Eis o tempo favorável: voltar ao Senhor de todo o coração!
- Allan Dionisio
- há 9 horas
- 2 min de leitura
Quarta-feira de cinzas - 18/02/2026
“Eis agora o tempo favorável, eis agora o dia da salvação” (2Cor 6,2).
A Igreja inicia novamente a Quaresma e, com ela, retorna o chamado essencial: conversão. Não se trata de uma repetição litúrgica, mas de uma oportunidade. Se as leituras são as mesmas de outros anos, nós não somos os mesmos. A Palavra permanece a mesma, imutável, somos nós quem precisamos voltar a escutá-la com abertura de coração, com o desejo de mudança, de transformação interior.
Na primeira leitura, o profeta Joel traz um apelo direto: “Voltai para mim de todo o vosso coração”. Não é um convite! O profeta fala de rasgar o coração, não as vestes. Essa passagem nos leva a perceber que Deus não deseja gestos exteriores desconectados da vida.
Há também algo consolador nessa passagem: “Ele é benigno e misericordioso, paciente e cheio de amor”. A conversão não nasce do medo, mas da confiança. Voltamos, pois sabemos quem é Aquele nos espera.
Na segunda leitura São Paulo também nos interpela: “Reconciliai-vos com Deus”. Não é apenas um conselho, é um apelo urgente. A reconciliação não é algo automático, exige decisão, humildade e reconhecimento de que nós precisamos da graça de Deus.
No Evangelho Jesus nos apresenta o caminho concreto para este caminho: esmola, oração e jejum. Não como exibição, mas como vida escondida.
Nosso Senhor insiste em um ponto que atravessa todo o texto: “Teu Pai, que vê no segredo”.
A Quaresma é um tempo de se encontrar com a nossa verdade! Deus não não se impressiona com práticas exteriores que apenas impressionam aqueles que estão à nossa volta, Ele vê a intenção, vê o coração, aquilo que ninguém mais enxerga...

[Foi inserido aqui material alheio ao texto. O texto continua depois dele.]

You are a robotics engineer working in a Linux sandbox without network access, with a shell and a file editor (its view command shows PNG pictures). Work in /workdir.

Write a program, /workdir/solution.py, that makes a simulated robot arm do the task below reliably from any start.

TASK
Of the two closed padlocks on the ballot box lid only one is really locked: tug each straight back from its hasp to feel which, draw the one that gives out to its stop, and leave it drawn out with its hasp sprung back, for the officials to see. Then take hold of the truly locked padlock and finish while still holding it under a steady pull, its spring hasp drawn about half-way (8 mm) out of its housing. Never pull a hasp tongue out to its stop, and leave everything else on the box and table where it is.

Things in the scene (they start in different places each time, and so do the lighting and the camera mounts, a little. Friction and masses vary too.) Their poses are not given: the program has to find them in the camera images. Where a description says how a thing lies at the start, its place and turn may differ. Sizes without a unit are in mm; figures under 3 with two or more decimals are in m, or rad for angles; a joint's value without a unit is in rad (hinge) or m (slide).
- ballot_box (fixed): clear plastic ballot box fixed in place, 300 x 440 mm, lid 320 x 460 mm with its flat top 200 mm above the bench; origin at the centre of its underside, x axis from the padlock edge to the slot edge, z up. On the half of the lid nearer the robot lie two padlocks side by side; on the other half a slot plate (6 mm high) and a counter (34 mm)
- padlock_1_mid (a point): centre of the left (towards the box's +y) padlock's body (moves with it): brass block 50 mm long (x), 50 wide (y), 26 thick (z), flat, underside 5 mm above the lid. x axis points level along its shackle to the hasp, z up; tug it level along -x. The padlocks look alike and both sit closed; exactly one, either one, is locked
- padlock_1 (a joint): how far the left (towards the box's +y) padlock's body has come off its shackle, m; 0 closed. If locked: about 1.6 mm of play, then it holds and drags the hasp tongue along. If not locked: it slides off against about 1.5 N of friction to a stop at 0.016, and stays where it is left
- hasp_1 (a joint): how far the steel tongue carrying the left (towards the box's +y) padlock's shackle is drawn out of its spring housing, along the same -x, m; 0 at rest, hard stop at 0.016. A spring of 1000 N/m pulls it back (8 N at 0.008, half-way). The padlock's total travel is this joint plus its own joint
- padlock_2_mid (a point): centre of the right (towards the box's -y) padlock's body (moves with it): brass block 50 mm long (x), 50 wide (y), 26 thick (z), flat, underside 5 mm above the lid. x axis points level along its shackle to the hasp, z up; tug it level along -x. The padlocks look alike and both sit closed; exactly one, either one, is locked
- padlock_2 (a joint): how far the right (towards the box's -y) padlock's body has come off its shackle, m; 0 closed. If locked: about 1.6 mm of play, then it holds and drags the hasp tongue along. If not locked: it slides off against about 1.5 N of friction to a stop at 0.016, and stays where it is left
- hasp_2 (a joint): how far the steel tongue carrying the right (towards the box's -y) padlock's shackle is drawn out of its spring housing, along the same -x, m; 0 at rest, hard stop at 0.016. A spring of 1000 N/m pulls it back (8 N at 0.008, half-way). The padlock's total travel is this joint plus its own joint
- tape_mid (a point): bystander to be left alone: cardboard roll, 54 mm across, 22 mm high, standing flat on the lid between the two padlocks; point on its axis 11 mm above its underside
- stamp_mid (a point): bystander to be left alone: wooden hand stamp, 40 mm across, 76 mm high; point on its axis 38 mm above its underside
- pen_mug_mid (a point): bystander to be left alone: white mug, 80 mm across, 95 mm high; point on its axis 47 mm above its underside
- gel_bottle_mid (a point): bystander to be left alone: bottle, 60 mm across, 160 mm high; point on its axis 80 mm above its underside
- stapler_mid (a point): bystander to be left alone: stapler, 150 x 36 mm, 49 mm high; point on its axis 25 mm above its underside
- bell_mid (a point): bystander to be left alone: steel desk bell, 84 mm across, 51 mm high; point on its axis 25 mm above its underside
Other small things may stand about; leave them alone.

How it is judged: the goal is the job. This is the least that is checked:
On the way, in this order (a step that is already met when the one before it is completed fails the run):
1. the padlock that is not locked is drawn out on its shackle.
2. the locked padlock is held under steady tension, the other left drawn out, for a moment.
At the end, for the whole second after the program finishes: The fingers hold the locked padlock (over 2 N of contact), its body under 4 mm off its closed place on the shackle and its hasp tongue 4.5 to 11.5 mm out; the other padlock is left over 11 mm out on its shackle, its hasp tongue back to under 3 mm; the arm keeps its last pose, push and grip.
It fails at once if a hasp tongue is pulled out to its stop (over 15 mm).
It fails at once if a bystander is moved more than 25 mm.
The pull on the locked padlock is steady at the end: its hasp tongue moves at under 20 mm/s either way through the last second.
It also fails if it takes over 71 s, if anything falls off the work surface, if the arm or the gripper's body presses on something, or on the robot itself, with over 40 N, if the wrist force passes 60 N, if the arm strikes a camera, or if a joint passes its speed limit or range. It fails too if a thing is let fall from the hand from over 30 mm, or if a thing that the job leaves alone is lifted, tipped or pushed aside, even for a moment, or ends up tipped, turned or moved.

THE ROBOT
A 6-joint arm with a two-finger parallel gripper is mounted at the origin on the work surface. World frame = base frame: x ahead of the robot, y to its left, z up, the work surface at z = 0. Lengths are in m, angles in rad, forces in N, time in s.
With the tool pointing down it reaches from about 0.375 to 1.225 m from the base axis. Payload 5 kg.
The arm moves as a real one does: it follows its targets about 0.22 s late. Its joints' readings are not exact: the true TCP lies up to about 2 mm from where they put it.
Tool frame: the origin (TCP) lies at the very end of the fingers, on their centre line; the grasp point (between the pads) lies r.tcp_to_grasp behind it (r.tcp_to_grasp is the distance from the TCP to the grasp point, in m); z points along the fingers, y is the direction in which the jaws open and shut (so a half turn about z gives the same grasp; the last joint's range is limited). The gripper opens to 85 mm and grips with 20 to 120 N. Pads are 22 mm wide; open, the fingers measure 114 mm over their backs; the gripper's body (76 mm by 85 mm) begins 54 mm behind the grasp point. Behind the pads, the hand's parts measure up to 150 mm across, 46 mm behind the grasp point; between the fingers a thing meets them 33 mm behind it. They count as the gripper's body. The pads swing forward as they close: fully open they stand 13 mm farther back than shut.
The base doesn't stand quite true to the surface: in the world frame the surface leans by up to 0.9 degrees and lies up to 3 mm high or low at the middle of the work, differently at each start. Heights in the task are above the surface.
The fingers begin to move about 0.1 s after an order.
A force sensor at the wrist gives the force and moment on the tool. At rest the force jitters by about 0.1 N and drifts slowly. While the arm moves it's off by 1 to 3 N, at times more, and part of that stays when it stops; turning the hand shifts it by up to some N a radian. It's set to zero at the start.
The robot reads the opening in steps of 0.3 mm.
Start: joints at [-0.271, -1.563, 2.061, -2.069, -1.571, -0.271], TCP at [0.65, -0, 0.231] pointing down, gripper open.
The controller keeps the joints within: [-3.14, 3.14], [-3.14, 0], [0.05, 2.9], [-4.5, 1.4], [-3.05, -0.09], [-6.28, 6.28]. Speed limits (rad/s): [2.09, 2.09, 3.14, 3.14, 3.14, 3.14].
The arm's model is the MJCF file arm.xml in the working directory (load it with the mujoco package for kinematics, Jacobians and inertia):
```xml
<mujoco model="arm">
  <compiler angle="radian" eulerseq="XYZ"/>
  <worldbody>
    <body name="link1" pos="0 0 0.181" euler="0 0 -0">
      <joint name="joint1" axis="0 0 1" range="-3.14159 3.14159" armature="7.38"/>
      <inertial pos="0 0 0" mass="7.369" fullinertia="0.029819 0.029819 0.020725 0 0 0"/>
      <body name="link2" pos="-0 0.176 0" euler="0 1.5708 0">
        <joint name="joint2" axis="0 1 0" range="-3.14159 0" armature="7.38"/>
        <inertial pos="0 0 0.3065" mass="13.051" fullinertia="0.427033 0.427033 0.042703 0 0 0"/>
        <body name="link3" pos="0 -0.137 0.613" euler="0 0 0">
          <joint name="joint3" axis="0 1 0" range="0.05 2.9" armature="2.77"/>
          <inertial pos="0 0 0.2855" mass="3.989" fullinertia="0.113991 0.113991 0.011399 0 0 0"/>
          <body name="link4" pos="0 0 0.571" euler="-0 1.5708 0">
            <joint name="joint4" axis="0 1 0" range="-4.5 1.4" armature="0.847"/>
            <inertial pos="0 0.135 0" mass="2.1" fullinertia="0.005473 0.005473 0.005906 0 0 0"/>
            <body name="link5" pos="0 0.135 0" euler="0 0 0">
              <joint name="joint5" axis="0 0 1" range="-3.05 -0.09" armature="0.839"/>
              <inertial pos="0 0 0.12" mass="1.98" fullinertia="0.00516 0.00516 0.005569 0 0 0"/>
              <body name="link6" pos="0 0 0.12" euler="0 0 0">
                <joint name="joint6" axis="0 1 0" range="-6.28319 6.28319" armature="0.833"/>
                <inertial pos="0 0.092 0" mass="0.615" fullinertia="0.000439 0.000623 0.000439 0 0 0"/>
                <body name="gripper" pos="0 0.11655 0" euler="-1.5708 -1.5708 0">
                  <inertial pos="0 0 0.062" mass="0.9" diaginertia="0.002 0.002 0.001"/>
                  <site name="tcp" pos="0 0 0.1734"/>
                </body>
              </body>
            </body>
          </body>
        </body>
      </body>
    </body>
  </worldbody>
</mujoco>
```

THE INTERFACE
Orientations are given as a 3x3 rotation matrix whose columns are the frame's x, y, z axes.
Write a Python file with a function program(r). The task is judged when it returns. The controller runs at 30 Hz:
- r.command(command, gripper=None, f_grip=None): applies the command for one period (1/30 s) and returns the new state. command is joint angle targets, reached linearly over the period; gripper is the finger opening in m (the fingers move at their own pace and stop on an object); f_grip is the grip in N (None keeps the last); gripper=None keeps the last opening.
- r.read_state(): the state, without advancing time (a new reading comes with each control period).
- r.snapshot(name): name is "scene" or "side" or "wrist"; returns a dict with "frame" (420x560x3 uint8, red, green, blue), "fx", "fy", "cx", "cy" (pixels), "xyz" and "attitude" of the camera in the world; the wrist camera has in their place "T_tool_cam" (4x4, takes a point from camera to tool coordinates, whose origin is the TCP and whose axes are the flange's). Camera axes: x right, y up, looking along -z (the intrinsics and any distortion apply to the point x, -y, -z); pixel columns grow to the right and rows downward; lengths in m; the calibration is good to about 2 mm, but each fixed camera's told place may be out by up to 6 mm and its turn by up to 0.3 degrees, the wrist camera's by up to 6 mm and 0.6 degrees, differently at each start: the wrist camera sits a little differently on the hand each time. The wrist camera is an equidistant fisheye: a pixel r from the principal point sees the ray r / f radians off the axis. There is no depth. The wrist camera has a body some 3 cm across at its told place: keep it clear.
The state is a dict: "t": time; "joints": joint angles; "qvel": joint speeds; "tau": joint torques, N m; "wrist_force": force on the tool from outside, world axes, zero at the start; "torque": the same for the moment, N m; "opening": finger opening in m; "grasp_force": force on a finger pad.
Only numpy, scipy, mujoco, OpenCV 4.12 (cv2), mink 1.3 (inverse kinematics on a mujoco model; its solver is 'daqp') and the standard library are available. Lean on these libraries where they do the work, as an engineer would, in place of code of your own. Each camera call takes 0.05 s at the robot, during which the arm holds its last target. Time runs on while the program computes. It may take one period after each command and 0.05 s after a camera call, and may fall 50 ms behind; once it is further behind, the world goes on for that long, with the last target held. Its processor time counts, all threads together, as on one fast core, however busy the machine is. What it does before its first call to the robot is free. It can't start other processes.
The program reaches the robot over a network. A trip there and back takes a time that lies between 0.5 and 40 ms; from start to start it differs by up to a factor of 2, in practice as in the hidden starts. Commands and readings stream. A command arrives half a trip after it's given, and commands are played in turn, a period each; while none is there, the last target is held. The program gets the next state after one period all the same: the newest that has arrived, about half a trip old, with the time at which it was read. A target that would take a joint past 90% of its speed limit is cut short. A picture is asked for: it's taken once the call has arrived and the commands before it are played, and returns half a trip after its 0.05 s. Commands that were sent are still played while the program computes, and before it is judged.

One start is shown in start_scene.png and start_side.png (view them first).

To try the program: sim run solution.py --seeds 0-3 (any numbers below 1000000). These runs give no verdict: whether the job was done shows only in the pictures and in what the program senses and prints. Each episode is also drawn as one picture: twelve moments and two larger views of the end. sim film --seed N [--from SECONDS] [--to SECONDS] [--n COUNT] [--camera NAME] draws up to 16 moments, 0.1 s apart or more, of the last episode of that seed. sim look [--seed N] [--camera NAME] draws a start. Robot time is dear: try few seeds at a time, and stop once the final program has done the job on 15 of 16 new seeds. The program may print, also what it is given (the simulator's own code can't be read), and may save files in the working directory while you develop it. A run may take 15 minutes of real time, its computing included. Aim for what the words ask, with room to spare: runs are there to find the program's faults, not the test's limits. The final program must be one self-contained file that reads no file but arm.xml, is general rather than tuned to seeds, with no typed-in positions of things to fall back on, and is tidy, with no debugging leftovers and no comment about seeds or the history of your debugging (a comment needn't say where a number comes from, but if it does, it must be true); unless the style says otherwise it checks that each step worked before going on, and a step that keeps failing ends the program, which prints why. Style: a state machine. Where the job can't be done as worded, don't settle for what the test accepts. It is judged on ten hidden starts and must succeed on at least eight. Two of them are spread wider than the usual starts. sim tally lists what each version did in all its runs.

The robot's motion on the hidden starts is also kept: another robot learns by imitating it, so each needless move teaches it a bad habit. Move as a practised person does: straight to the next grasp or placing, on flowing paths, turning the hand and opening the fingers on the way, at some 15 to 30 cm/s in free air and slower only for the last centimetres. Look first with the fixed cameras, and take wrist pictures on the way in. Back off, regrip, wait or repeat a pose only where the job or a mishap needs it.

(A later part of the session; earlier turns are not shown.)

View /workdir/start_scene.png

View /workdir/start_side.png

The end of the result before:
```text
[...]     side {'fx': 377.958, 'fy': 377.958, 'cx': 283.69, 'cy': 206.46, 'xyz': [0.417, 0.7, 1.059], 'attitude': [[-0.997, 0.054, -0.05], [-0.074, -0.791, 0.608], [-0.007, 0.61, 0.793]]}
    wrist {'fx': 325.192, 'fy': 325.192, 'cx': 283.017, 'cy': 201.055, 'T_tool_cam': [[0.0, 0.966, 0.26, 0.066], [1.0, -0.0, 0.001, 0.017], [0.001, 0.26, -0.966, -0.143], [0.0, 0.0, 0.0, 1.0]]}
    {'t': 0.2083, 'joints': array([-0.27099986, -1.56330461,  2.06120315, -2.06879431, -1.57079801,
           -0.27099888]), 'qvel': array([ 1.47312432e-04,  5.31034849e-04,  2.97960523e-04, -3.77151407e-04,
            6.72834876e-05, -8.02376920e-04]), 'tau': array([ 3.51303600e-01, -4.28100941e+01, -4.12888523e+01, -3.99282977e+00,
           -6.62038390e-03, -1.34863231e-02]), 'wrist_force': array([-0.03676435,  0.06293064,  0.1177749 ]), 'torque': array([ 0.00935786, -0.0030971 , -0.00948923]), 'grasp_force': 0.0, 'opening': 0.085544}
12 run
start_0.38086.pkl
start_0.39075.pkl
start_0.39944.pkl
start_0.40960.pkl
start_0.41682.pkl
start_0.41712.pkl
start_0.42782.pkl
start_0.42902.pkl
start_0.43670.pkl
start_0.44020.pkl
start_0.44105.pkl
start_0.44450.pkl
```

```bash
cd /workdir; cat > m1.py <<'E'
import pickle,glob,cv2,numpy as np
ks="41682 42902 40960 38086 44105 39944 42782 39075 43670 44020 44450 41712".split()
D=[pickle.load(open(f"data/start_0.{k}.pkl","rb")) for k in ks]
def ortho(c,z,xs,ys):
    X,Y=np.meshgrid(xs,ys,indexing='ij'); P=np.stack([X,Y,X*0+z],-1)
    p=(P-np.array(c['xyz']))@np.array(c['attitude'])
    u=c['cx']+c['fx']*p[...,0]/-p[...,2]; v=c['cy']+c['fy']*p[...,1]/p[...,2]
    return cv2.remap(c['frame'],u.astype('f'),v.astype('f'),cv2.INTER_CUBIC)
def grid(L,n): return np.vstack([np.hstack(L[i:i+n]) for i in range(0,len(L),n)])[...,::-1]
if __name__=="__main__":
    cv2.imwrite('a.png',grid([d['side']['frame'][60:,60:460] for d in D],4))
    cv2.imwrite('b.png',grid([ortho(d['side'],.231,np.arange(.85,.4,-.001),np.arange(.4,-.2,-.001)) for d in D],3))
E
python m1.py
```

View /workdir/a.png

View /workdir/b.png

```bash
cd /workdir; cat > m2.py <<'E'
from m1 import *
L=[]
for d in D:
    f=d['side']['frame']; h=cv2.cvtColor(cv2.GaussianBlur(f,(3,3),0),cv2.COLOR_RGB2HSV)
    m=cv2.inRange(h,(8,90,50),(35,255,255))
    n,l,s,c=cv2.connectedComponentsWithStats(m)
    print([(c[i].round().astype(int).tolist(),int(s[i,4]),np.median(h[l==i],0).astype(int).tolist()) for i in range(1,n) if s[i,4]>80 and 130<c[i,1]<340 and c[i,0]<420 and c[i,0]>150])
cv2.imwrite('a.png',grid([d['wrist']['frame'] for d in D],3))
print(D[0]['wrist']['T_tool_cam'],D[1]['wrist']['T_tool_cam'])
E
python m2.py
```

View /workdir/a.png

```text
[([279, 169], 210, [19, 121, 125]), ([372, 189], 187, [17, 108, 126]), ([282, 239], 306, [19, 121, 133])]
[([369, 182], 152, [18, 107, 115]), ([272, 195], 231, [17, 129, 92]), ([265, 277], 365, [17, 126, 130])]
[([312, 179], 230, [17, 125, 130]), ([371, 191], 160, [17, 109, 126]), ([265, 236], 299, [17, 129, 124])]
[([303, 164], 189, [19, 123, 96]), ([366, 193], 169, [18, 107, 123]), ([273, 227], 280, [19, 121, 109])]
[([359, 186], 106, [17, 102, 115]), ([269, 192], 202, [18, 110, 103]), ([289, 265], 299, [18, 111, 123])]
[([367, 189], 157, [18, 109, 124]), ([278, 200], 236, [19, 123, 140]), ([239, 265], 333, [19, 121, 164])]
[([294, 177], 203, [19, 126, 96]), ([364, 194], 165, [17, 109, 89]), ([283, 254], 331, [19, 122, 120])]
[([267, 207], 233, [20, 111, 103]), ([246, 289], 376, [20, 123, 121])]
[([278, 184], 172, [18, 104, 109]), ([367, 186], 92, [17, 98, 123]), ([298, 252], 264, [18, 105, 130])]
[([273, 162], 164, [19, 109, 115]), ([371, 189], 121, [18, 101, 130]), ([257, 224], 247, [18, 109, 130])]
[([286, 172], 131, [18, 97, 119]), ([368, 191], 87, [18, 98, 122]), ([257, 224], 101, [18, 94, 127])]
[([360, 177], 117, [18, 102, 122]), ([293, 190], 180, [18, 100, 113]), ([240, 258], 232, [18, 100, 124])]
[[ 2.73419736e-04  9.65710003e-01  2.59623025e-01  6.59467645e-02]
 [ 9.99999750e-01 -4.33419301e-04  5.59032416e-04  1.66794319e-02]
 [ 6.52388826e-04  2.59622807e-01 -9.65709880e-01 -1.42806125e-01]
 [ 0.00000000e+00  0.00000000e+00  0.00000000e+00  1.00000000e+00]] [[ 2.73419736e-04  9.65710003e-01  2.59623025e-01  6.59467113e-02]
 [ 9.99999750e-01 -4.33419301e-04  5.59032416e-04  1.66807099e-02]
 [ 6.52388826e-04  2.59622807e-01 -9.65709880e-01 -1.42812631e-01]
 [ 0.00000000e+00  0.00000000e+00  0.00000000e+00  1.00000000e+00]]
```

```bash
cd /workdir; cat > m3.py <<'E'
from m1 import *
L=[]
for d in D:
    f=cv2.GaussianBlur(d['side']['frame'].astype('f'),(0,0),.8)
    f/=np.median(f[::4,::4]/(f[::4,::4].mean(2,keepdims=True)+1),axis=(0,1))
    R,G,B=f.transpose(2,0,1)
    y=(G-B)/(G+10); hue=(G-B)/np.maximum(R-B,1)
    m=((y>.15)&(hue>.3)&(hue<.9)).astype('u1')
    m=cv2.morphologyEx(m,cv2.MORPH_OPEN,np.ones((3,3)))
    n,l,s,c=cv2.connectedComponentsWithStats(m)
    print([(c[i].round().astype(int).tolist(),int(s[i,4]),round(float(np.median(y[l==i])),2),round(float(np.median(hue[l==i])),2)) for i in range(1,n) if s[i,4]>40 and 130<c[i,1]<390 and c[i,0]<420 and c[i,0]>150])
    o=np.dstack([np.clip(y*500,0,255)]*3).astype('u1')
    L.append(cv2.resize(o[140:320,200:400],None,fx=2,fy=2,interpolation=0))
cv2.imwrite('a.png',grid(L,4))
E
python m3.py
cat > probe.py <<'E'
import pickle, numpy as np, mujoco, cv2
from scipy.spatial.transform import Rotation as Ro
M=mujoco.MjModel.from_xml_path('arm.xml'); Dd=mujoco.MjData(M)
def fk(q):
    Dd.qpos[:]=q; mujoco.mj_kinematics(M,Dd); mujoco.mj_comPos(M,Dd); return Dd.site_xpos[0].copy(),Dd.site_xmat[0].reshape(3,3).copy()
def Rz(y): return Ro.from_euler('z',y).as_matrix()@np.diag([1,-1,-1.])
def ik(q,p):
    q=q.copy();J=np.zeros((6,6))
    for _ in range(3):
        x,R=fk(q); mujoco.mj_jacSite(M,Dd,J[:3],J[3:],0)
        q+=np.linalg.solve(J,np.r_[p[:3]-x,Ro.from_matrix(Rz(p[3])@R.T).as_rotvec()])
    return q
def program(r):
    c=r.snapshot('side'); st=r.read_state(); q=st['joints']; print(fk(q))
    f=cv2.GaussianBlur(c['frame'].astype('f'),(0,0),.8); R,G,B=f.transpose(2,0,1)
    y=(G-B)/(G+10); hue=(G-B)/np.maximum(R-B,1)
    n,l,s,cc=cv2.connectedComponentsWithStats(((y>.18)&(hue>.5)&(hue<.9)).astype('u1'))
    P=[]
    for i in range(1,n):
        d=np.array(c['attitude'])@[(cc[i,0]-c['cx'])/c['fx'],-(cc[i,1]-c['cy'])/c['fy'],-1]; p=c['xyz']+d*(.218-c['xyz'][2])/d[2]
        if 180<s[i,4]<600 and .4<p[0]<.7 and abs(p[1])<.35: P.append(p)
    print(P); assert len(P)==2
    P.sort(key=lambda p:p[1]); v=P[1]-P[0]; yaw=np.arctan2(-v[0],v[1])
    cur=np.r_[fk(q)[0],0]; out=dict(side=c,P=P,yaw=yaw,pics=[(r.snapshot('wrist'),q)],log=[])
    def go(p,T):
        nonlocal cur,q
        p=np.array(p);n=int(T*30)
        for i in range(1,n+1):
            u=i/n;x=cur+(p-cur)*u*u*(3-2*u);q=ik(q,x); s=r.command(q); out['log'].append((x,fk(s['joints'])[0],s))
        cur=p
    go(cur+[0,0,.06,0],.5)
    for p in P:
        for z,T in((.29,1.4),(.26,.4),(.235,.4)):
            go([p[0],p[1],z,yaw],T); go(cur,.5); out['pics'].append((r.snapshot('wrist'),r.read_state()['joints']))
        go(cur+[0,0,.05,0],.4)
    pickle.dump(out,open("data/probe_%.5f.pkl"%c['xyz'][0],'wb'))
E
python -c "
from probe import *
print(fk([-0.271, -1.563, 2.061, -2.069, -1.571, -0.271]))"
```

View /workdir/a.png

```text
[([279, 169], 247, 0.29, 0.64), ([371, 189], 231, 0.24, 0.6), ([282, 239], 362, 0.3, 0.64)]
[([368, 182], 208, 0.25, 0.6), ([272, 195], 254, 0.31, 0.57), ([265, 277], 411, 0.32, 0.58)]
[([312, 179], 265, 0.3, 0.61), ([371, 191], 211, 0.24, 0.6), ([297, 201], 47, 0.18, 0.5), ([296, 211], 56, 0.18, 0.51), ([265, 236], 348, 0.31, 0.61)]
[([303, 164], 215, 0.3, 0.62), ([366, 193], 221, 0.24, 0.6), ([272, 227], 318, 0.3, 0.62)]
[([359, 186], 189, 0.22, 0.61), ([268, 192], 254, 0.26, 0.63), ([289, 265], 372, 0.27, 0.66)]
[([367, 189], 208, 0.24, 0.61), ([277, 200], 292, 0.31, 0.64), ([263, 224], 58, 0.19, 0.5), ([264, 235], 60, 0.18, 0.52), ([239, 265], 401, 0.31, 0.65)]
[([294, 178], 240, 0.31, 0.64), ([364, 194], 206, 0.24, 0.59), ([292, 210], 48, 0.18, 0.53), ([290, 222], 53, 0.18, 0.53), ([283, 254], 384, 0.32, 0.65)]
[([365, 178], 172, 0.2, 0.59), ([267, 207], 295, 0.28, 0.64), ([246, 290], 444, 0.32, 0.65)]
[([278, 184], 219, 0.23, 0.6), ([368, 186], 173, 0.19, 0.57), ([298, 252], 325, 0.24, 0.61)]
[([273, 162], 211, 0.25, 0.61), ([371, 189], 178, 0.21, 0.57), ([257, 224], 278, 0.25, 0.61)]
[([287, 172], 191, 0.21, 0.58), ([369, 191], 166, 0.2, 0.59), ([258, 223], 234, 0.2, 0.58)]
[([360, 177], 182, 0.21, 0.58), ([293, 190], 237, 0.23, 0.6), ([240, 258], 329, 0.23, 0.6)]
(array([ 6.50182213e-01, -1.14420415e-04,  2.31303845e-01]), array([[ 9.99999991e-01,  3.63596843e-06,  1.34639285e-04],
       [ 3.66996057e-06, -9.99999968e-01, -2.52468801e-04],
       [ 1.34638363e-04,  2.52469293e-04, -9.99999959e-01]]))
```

O jejum, quando vivido corretamente, não é demonstração pública de sacrifício, mas disciplina interior, é ordenar desejos, recordar que nem tudo o que queremos nos faz bem.
A esmola não é autopromoção, é romper com o egoísmo e reconhecer que o outro não é um obstáculo, mas um irmão, o meu próximo.
A oração, por sua vez, é o centro de tudo, sem ela o jejum vira dieta e a esmola vira filantropia! A oração nos coloca diante de Deus como filhos amados, no silêncio, sem palco, sem plateia.
Talvez o maior risco do nosso tempo seja transformar a espiritualidade em vitrine. Mas Jesus nos propõe um caminho contrário: quarto fechado, gesto discreto, decisão silenciosa que só Deus conhece...
A Quaresma começa com a mesma pergunta de sempre: estamos dispostos a voltar? Dispostos a não apenas ajustar comportamentos externos, mas a rasgar o coração?
“Eis o tempo favorável”, não amanhã, não quando as circunstâncias melhorarem. Agora!
Voltemos ao Senhor. Ele não se cansa de esperar!